Step 4: Assess Then Overcome Common Barriers to Advocacy
Many school psychologists struggle to embrace advocacy for the profession as a personal responsibility. However, for the advancement of our professional standards to be realized, we must all work together as advocates. In order to plan an effective advocacy campaign, we need to consider what the commonly stated barriers are and how to overcome them:
- School psychologists are reluctant to advocate because they believe that advocacy for the profession is simply about self-promotion and not ensuring access to school psychological services. Overcoming This Barrier: Students benefit from access to appropriate services designed to address their needs. Advocacy for our profession is about helping to ensure that students have access to the school psychological services they need. It is about the students first.

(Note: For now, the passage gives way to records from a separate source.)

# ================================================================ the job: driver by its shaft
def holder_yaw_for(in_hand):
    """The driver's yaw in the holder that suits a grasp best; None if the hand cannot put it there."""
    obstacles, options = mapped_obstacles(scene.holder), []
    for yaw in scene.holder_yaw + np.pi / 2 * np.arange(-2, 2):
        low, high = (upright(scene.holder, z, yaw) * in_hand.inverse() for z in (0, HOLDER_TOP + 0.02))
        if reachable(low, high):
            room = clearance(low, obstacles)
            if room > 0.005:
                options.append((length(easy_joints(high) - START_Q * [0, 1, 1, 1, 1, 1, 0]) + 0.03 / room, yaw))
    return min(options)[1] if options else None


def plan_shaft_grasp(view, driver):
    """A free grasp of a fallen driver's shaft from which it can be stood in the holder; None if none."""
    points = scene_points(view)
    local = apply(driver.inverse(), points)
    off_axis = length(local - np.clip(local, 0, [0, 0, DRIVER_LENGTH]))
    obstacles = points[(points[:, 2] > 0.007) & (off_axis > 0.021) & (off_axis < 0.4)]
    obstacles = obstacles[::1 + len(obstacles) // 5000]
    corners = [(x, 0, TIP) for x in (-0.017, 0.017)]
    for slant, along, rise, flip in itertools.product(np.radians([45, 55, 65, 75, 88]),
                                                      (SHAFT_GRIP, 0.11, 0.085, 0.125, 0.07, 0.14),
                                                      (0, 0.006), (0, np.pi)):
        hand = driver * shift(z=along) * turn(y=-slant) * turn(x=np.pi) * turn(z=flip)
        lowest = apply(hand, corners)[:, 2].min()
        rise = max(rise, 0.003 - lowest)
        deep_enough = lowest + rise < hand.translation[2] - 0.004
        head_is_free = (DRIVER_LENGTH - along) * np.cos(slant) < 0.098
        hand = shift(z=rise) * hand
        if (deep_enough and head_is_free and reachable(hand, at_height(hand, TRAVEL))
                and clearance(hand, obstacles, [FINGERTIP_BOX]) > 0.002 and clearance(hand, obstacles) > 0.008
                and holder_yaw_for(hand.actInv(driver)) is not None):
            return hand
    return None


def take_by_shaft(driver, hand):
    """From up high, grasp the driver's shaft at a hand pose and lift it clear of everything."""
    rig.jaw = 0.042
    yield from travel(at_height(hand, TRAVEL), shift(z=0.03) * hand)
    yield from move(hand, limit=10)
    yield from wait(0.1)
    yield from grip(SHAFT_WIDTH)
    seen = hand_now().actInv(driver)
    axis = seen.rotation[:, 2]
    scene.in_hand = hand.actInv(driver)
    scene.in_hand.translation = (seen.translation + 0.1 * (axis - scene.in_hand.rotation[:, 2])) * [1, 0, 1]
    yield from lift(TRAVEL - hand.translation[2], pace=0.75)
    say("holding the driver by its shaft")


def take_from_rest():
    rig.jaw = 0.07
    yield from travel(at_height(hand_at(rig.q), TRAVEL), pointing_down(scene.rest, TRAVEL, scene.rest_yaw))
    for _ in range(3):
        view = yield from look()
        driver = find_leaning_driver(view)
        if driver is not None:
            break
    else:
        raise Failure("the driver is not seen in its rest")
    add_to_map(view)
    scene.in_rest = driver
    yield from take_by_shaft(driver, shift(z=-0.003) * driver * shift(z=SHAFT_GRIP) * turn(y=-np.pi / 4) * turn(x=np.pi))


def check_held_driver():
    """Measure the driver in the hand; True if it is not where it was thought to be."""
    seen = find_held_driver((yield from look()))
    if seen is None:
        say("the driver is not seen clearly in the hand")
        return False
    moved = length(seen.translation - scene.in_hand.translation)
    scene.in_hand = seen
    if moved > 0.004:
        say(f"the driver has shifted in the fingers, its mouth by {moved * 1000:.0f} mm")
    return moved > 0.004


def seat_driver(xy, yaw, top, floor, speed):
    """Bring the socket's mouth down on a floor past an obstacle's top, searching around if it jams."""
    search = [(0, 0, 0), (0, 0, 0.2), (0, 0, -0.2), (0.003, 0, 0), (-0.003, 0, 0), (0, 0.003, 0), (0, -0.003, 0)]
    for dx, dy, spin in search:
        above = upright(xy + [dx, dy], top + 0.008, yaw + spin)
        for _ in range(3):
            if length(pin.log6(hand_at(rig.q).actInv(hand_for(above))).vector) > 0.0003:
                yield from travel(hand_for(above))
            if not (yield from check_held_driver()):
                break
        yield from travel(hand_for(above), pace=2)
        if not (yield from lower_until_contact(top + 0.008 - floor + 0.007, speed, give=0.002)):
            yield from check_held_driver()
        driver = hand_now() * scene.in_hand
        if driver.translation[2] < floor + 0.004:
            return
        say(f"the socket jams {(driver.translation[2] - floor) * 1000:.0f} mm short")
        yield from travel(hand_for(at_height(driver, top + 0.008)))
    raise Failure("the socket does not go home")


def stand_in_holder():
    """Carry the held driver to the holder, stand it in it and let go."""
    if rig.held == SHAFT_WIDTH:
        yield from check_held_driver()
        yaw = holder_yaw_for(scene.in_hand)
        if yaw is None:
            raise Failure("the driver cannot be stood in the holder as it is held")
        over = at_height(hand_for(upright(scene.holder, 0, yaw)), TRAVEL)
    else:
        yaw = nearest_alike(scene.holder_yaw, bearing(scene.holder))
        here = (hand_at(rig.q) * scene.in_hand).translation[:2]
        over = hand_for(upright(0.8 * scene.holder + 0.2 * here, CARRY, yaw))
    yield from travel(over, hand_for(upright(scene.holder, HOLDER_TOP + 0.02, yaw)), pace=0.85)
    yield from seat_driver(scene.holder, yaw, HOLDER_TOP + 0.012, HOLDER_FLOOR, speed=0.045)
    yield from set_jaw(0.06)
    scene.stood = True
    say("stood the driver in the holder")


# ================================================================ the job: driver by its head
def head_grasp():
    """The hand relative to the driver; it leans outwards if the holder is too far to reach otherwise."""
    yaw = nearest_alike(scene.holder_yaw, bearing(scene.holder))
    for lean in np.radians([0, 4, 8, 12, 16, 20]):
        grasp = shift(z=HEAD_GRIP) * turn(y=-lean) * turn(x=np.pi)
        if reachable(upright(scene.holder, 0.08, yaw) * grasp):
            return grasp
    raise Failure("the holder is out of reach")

- School psychologists lack knowledge about effective advocacy and communication strategies. Overcoming This Barrier: Many school psychologists report that they don't feel that they have the knowledge about how to craft advocacy messages or the advocacy strategies that are most effective. NASP has communication resources and advocacy resources available to assist school psychologists in developing the skills, strategies, and resources to effectively talk about our profession.
- School psychologists prefer certain roles over others and focus on providing services in those areas despite the need to provide comprehensive, integrated services to be more responsive to students and schools. Overcoming This Barrier: We all have our likes and dislikes when it comes to our jobs. However, it is critical that we consider the breadth of services we offer based on the needs of our students, not just our own personal preferences. School psychologists have both a contractual obligation and an ethical obligation to provide quality school psychological services and supports to students in need. The national standards that articulate the scope of practice for school psychologists are found in the NASP Practice Model standards. The NASP Self-Assessment for School Psychologists is a great tool to help school psychologists begin to consider what they do and how it matters to the consumers of their services.
- School psychologists assume that school administrators, teachers, and parents are familiar with their training and expertise, so they work in response to what is asked of them instead of what they could offer to meet the needs of students, educators, and schools. Overcoming This Barrier: It is our responsibility to educate administrators, teachers, and parents about our knowledge and skills. We need to make the connections for others between what a student needs and the type of services we can offer to support those needs. Sharing the NASP Practice Model brochure is a great way to begin helping others understand how we can be the best possible resource to them.